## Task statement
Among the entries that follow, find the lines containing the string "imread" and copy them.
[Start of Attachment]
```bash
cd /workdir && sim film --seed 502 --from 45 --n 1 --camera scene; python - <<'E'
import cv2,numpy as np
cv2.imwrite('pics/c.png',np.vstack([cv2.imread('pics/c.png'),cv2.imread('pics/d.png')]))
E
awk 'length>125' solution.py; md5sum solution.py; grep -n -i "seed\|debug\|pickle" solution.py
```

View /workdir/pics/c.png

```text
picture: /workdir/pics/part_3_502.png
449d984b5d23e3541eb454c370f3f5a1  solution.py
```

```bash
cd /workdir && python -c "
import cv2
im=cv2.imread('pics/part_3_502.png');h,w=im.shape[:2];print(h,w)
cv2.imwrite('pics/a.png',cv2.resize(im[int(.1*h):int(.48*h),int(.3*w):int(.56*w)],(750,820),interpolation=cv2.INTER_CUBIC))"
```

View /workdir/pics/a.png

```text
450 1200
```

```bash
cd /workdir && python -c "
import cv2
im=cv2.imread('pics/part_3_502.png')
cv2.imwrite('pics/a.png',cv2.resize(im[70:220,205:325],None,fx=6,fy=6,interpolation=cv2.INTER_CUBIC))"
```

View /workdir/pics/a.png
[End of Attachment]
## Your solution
cv2.imwrite('pics/c.png',np.vstack([cv2.imread('pics/c.png'),cv2.imread('pics/d.png')]))
im=cv2.imread('pics/part_3_502.png');h,w=im.shape[:2];print(h,w)
im=cv2.imread('pics/part_3_502.png')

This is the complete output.